Equine Gestalt Coaching

The Mission Statement of The Ranches,

Rekindling HOPE for At Risk Youth,” when combined with our purpose statement, “To provide services for young people and families in pursuit of a brighter tomorrow,” allows a simple truth to emerge: Hope is Powerful.

Our Mission statement not only defines what we do, but the difference we work to make in the lives of young people. As Dr. Martin Luther King, Jr. said, “Everything that is done in the world is done by hope.” The emergence of hope takes time for kids and includes many milestones along the way: seeing themselves as valuable, having a vision for their future, having the skills needed to provide for themselves, finding a profession that they enjoy, feeling safe, knowing how to develop a healthy support system, finding love and knowing there is a loving God who cares about them. While development of this vision for their future takes time, young people who learn to believe that they are valuable and who are able to find their worth, are transformed by their hope.

 

Located on 2200 acres in the Rio Grande Valley, The Ranches gives children the opportunity to heal through a comprehensive program and by relocating kids to a rural environment free of many of the negative influences and distractions of “city life”. Hard work, structure, education, faith, honesty, healthy adult relationships and positive peer relationships form the foundation of our program at The Ranches.

 

Throughout our history, we have worked to stay current and innovative in our approach to healing and to hope. We are currently looking forward to adding Equine Gestalt Coaching to our program through Lani Kull, Vice President for Program Services, and her experiential learning at Touched by a Horse. While Lani has always been effective at reaching our toughest and most stubborn clients, we are confident that she will add exponentially to her ability through her process. By encouraging and helping kids to partner with horses, we fully believe that EGC, when combined with our educational and life skills programs, will help us to rekindle hope in the youth that we have the honor of serving.

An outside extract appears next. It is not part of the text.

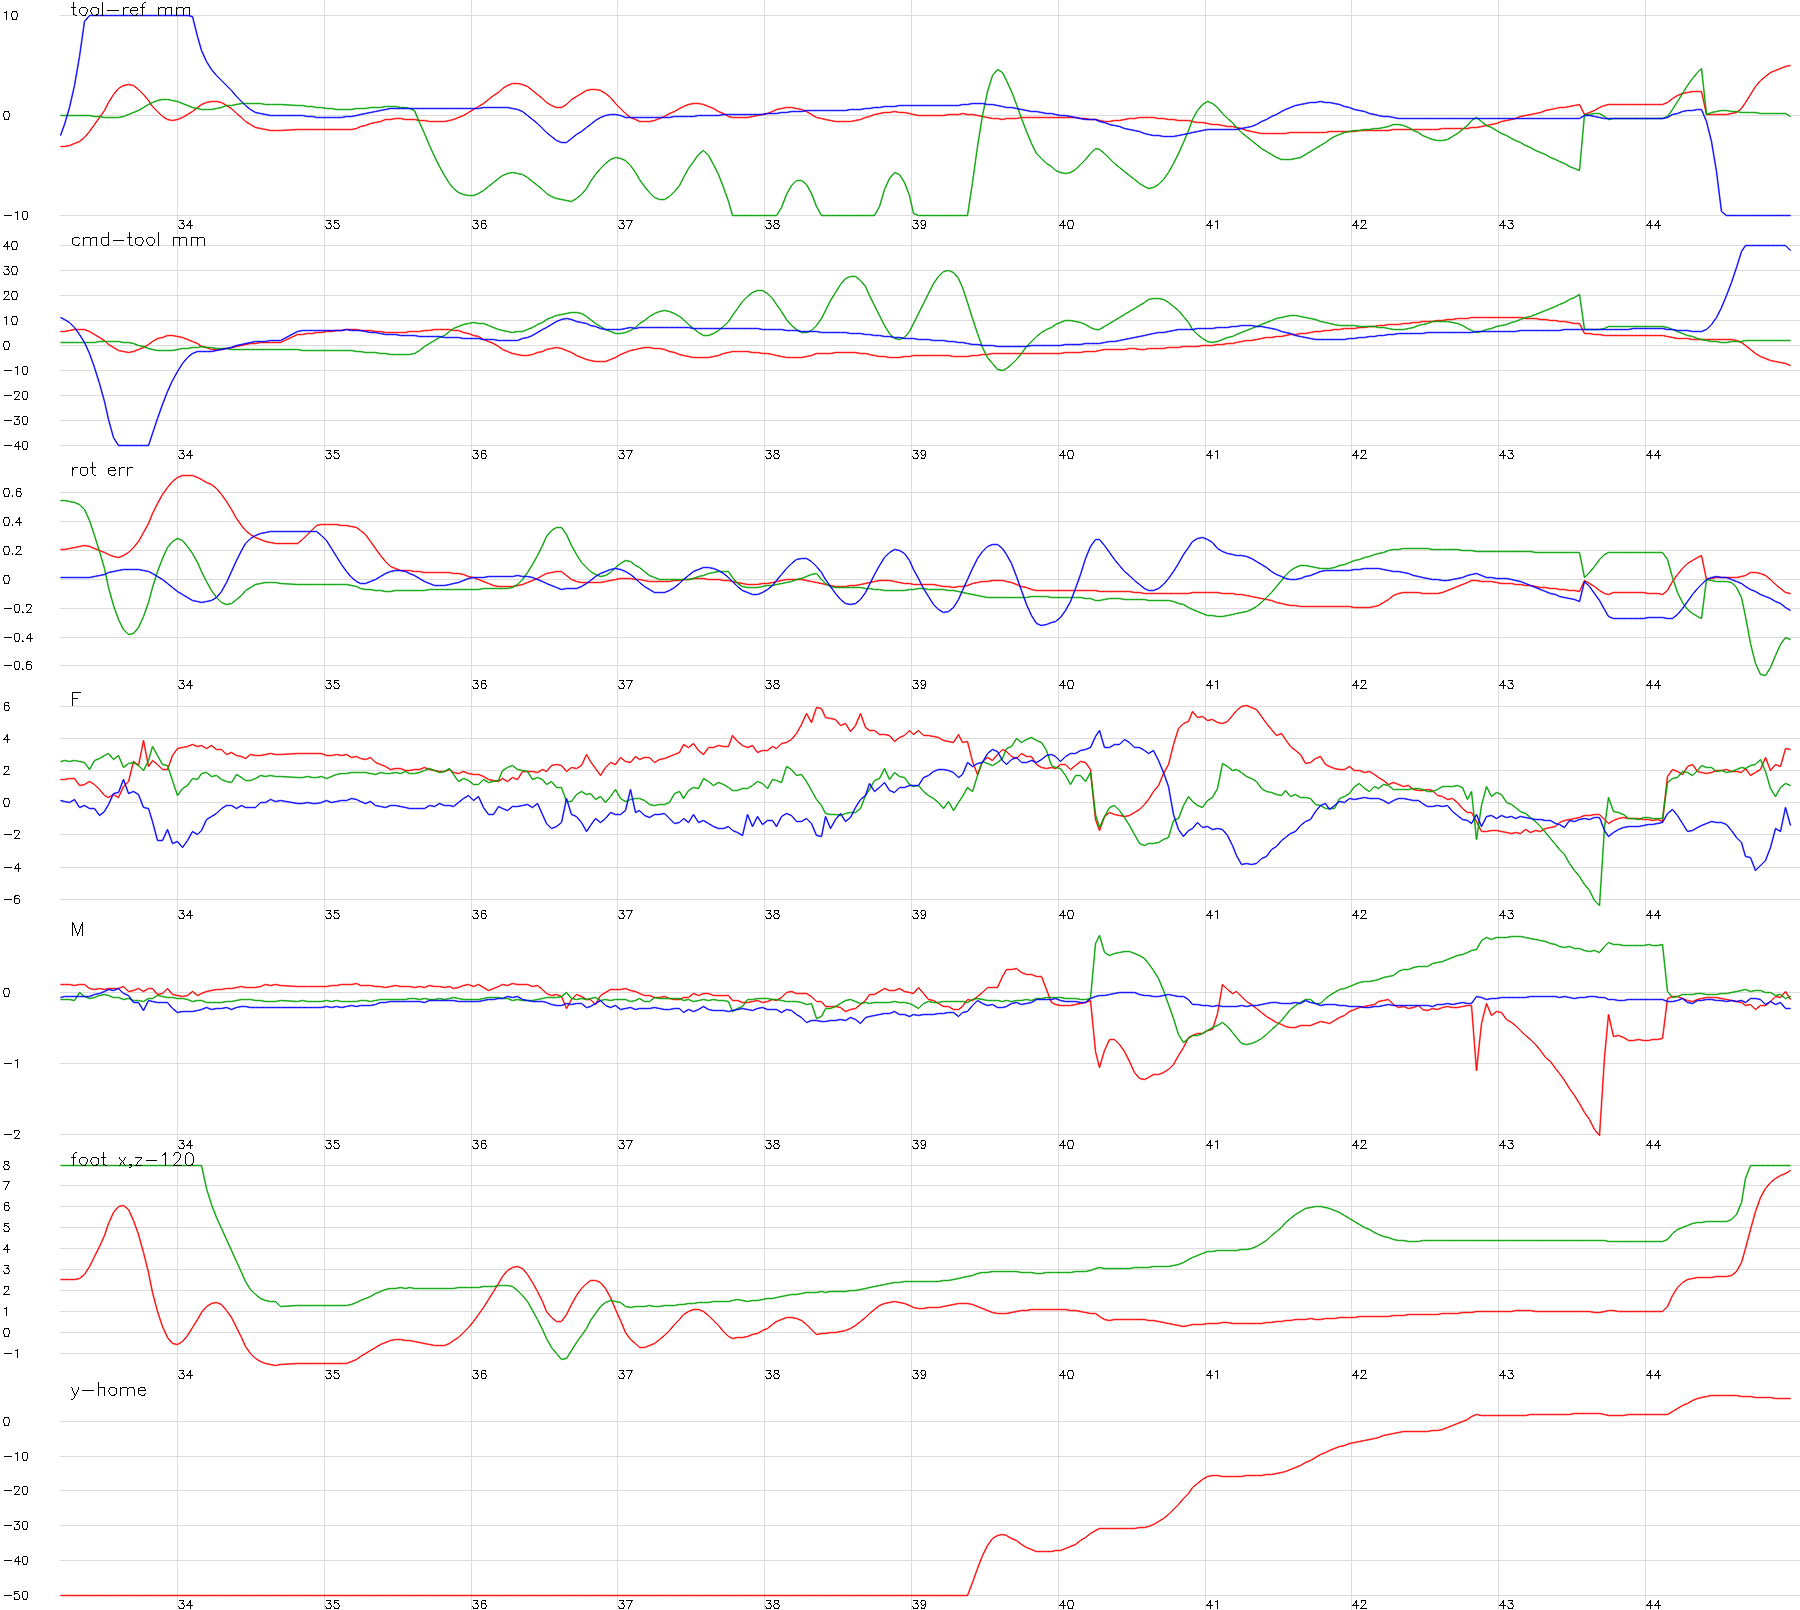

The Equine Gestalt Coaching Method® was developed by Melisa Pearce, a core founder since 1989 of the horse-human healing movement. The experiential nature of the method involves the horse as an active partner with the coach in the client’s exploratory process. The integrative approach of the equine’s interaction combined with positive coaching, somatic awareness guidance and Gestalt methodology assists the client in examining their life and choices made with a focus on designing a positive future.

'OHANA

After graduation, he decided that he wanted to spend the summer working on a ranch. Since I was still related to the people running The Ranch and because he was my best friend, I made a couple of calls and landed us summer internships there. We were cowboys! While I was apprehensive about heading back to the ranch and to the kids that I had worked so hard to leave behind, I was happy to start a new adventure with my friend. In a few short days, we went from city slickers to cowboys, and I went from shorts and Air Jordans to Wranglers and Justin Ropers.

While I had originally planned to avoid the kids at the ranch, it was much harder than I thought. On our first day, we were asked to help out with some tree trimming. My new boss, Pop something or other, was standing in the bucket of a front-end-loader that was extended high into the trees. In the cab of the front-end loader, a ranch kid named Mark sat. Mark was a curious young man who had trouble sitting still. The cab of the front-end loader presented him with a plethora of knobs, levers, and

buttons. With the luck that only comes when it is not needed, Mark chose the lever that dumped the bucket on his first foray into seeing what all these knobs, levers, and buttons did. Pop happened to be cutting a branch with a chainsaw at the moment Mark found the lever. Thankfully, the chainsaw fell to the ground without incident and Pop was able to grab the top of the bucket and pull himself up on it. And as he did, a string of curse words that could only be described as truck-stop-impressive was unleashed from his mouth.

Mark sat very still and listened intently to the entire tirade. As Pop climbed down the long arms of the front-end loader, Mark slowly looked up at the adult that he had almost injured. I expected an apology or at least an acknowledgment of what might have happened, but it never came. Instead, Mark cocked his head to the side and said, “Pop, I don’t think we’re supposed to cuss at the ranch.”

As he said this, Pop’s face turned bright red. My friend and I began to smile and try to find something to busy ourselves with so we didn’t have to acknowledge that Mark had just offered the only perfect response to the situation. At that moment, I knew that avoiding the kids at the ranch would not be as easy as I had thought it would be.